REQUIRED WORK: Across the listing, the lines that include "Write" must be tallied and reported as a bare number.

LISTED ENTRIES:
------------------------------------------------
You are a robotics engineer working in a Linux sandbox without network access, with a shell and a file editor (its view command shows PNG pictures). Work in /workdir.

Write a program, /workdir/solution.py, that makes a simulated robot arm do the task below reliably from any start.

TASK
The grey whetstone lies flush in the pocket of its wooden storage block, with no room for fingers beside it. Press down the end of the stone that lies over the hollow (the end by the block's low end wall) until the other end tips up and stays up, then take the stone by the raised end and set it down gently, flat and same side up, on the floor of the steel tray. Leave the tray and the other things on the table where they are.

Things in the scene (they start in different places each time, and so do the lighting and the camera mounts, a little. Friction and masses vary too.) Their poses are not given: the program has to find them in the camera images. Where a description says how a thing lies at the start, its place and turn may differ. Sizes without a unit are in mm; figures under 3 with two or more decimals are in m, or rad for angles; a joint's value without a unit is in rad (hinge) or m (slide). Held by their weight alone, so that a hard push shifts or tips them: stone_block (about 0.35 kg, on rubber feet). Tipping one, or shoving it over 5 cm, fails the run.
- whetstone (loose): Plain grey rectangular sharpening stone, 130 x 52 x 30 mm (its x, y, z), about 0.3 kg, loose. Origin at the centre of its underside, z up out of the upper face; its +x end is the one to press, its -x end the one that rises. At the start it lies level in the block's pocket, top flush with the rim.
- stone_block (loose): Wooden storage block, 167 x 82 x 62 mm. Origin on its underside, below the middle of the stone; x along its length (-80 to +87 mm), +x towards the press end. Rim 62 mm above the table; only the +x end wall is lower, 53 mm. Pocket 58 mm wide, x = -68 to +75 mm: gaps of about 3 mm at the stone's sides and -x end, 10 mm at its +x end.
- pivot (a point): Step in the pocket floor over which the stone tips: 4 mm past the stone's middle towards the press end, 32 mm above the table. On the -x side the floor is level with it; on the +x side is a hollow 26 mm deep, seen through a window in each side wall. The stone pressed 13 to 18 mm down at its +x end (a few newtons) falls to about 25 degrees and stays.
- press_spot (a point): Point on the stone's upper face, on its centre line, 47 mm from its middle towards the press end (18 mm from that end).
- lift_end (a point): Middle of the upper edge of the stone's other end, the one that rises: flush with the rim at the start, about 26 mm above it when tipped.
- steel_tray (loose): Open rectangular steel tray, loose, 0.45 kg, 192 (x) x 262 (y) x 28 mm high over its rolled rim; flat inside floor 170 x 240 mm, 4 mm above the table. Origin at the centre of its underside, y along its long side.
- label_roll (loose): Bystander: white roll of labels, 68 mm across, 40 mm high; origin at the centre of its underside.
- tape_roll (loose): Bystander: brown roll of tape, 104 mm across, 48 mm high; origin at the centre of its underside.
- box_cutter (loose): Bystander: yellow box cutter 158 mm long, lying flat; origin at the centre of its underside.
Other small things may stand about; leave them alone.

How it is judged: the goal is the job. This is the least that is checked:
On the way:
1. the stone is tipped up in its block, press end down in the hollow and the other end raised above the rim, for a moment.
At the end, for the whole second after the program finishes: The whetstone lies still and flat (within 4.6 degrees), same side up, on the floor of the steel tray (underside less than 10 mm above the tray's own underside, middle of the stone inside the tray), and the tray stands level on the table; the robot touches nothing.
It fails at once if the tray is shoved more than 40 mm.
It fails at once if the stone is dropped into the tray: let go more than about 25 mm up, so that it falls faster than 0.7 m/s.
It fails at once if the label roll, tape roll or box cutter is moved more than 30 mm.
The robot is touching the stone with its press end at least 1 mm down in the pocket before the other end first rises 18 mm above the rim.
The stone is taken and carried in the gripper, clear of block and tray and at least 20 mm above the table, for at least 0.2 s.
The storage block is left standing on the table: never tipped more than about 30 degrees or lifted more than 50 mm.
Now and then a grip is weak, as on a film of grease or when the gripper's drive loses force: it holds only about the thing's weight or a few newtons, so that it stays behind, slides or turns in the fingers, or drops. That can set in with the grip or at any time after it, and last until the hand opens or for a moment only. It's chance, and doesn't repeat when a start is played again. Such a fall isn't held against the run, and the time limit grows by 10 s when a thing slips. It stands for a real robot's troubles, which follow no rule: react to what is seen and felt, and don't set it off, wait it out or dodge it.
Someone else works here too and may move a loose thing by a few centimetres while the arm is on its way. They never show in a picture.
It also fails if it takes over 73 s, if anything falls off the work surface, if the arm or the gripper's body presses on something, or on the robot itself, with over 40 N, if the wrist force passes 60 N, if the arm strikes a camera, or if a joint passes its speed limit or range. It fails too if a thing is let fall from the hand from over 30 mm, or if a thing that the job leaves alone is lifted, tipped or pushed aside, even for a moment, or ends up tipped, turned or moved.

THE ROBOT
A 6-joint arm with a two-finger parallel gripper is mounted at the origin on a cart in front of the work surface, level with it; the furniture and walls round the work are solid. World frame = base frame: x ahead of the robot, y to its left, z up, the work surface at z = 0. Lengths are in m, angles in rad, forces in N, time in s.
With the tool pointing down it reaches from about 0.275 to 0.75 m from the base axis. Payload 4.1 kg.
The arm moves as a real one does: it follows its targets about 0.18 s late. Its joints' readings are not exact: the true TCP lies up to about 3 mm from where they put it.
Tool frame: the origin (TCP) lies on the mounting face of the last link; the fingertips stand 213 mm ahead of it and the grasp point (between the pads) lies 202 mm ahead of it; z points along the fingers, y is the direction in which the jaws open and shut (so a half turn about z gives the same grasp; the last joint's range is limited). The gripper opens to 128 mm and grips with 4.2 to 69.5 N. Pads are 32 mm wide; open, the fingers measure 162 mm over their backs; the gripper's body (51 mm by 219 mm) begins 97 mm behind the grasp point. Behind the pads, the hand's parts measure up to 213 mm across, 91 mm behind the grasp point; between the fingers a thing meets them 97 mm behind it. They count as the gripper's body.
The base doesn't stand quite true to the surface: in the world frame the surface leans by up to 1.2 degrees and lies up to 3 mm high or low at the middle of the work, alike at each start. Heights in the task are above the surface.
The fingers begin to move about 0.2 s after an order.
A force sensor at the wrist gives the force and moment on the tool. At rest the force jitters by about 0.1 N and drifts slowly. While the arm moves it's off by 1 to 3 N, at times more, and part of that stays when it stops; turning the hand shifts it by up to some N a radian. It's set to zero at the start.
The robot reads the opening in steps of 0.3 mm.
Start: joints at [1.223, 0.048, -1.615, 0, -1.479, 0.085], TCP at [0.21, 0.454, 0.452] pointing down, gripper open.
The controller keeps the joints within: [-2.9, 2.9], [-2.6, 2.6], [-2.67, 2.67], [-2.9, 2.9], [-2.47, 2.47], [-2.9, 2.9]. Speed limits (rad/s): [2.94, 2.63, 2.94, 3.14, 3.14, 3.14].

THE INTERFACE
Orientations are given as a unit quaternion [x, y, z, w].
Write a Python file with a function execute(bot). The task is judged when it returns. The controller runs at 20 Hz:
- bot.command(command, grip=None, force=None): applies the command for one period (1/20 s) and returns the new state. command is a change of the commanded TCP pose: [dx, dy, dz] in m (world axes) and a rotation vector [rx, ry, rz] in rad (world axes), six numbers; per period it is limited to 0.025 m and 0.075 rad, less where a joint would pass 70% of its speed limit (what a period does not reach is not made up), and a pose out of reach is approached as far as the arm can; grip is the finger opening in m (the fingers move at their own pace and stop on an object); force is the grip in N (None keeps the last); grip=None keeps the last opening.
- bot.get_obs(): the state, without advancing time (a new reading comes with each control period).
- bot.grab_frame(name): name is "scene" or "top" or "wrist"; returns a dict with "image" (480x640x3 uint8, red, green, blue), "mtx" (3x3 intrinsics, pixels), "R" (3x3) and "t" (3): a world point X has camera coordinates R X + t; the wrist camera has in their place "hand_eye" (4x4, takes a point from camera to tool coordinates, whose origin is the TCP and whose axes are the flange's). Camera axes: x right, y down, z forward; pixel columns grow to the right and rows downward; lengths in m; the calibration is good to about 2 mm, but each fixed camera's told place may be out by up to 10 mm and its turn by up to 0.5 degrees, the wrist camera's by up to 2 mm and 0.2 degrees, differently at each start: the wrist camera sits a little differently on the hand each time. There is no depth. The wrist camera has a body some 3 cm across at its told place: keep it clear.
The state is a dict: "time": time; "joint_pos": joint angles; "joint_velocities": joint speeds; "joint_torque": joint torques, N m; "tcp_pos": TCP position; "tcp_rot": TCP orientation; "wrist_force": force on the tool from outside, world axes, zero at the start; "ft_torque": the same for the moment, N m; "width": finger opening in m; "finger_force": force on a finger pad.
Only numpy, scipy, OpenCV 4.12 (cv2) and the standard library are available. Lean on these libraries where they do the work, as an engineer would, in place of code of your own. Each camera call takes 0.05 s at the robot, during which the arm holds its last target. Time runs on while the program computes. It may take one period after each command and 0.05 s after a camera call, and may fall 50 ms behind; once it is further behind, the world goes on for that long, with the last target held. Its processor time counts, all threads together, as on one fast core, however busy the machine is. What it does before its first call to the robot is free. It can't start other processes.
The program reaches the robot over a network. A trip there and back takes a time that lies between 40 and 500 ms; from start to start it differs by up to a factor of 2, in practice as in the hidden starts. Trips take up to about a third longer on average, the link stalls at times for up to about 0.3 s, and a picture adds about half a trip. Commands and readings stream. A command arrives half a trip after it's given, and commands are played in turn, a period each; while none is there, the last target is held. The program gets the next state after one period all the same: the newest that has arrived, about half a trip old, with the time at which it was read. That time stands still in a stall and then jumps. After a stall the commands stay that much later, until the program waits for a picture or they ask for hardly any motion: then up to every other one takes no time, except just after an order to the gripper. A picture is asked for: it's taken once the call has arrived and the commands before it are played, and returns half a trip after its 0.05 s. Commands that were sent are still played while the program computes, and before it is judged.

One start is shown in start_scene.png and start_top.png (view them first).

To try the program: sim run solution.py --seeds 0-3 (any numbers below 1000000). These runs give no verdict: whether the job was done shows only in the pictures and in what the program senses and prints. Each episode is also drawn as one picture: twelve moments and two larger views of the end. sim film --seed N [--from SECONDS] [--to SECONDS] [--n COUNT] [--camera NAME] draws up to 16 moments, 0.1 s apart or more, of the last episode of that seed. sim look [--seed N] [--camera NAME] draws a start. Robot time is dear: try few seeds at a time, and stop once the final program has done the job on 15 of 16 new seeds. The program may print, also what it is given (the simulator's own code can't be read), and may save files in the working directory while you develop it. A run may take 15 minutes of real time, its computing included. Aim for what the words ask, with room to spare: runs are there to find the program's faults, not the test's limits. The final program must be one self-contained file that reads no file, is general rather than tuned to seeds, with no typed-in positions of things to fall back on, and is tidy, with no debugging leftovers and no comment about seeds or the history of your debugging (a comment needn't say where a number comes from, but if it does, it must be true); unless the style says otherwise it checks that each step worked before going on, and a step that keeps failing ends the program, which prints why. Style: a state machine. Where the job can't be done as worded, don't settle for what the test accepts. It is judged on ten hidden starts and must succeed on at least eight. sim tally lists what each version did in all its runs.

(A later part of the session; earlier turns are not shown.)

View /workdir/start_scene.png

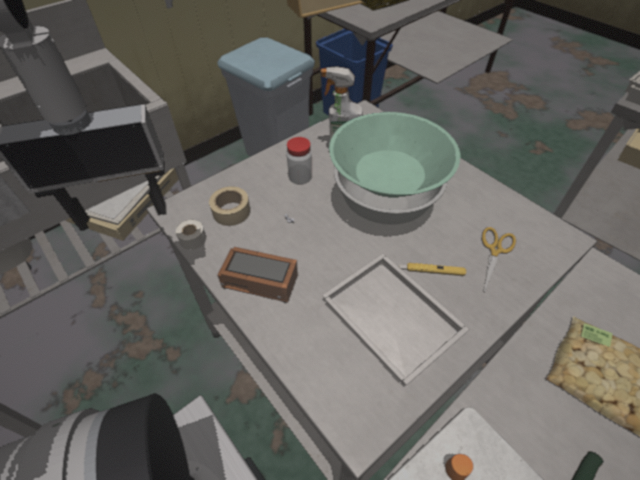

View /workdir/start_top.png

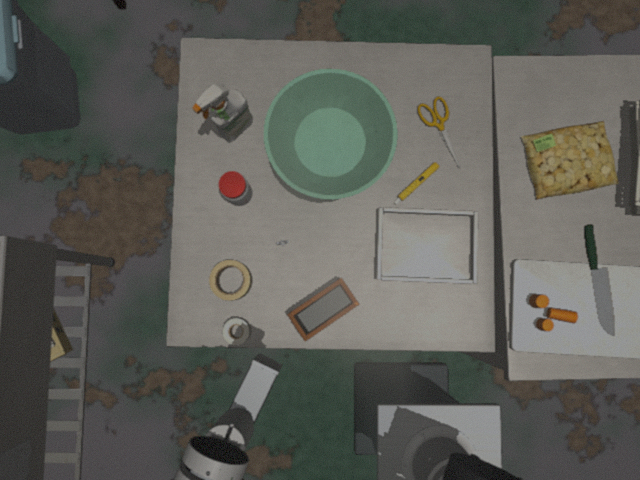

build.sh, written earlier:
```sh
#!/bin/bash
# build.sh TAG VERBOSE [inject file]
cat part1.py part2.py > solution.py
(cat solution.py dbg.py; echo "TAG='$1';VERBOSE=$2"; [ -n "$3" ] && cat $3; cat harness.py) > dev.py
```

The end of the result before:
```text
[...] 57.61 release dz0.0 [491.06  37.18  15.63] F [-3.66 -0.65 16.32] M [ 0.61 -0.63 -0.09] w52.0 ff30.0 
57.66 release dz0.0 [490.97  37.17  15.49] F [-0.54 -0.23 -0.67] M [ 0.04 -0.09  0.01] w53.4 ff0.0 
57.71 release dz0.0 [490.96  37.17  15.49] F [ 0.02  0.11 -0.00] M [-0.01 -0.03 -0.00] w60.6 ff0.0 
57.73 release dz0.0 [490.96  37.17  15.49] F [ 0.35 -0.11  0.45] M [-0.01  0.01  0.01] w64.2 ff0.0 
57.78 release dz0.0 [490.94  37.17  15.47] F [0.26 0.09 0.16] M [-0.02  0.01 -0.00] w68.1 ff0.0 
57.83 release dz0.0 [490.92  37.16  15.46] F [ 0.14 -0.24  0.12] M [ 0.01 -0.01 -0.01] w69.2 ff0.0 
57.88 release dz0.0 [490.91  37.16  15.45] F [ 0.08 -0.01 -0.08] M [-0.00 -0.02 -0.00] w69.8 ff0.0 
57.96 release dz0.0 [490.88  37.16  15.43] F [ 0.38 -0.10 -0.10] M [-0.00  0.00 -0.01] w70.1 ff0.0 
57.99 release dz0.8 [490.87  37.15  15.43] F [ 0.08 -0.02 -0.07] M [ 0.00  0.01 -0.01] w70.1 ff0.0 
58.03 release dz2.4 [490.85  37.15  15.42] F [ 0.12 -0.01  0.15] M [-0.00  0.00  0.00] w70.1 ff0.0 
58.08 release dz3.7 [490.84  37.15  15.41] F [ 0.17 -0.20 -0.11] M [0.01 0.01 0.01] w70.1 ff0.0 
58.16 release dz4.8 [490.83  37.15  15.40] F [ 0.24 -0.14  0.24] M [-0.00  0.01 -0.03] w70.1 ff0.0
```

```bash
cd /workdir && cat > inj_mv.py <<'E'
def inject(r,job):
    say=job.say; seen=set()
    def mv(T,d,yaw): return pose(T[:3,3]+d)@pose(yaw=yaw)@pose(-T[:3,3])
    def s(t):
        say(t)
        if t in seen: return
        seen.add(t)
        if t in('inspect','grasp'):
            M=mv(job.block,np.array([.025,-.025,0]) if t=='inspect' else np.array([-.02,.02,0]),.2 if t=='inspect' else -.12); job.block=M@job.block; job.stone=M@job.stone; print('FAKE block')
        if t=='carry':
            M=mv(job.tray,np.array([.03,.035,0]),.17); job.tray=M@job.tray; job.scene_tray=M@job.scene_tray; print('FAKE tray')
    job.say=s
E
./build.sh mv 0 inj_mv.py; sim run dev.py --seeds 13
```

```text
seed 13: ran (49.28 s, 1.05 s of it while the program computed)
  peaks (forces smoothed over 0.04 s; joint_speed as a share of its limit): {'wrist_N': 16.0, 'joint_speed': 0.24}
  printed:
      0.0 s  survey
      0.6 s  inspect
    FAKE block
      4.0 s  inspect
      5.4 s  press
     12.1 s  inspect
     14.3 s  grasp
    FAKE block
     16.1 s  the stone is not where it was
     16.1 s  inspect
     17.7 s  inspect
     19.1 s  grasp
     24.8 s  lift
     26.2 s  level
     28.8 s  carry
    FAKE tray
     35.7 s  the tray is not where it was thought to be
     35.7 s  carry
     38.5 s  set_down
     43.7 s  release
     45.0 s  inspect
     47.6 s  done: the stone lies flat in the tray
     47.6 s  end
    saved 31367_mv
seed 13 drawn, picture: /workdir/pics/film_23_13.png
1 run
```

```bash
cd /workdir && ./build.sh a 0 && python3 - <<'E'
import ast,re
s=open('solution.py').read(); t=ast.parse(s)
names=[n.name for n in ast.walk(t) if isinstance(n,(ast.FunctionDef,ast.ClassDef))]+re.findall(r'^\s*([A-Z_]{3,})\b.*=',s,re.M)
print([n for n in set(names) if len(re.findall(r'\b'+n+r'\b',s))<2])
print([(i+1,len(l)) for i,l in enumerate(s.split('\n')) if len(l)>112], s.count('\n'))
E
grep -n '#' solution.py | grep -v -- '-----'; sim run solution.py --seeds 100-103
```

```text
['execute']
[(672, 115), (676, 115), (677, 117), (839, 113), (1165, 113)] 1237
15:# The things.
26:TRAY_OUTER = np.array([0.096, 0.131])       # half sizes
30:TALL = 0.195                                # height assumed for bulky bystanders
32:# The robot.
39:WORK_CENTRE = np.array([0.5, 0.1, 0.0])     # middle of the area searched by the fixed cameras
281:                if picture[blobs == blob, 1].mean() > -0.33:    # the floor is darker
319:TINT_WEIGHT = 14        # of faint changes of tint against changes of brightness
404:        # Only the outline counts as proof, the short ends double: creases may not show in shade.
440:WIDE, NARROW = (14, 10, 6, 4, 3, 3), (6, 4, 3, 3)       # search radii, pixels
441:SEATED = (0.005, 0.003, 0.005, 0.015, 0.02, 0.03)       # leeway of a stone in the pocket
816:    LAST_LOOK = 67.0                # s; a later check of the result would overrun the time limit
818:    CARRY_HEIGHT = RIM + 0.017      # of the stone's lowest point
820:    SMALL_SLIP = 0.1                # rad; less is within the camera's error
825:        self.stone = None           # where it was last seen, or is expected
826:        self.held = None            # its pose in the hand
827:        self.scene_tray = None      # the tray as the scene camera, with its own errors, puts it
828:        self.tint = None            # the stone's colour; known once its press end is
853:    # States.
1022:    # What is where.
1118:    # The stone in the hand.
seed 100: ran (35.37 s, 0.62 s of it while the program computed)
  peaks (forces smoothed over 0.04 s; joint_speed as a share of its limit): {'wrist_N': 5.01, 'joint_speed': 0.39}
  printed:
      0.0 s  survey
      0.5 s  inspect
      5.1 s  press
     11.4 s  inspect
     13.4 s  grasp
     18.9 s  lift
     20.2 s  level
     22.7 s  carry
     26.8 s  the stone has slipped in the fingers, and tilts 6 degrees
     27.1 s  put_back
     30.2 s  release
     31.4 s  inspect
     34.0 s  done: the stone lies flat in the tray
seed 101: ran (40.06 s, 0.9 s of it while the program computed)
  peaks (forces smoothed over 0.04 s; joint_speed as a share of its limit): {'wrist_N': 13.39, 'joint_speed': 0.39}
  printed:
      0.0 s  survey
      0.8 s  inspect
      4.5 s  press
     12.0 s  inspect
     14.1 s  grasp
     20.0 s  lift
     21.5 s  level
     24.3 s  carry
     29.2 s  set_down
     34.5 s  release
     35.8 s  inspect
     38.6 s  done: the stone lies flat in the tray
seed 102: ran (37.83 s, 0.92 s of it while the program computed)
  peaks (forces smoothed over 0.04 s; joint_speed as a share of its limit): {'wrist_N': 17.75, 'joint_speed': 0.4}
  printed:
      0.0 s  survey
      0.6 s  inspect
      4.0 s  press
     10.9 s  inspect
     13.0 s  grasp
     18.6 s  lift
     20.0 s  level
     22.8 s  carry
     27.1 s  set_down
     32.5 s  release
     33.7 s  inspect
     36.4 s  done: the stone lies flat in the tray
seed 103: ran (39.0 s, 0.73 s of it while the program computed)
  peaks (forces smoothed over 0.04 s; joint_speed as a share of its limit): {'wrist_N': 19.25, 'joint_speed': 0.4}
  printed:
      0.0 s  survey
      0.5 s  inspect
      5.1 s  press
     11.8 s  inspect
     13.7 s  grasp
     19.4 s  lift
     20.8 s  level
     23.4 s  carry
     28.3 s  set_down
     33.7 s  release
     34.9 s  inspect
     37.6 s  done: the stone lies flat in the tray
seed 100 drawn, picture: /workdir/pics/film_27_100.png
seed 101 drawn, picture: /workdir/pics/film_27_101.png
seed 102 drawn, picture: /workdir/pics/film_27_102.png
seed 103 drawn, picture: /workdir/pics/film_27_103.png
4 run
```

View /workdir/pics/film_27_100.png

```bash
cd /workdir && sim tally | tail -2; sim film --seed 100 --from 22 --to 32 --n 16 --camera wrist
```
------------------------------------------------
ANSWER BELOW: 2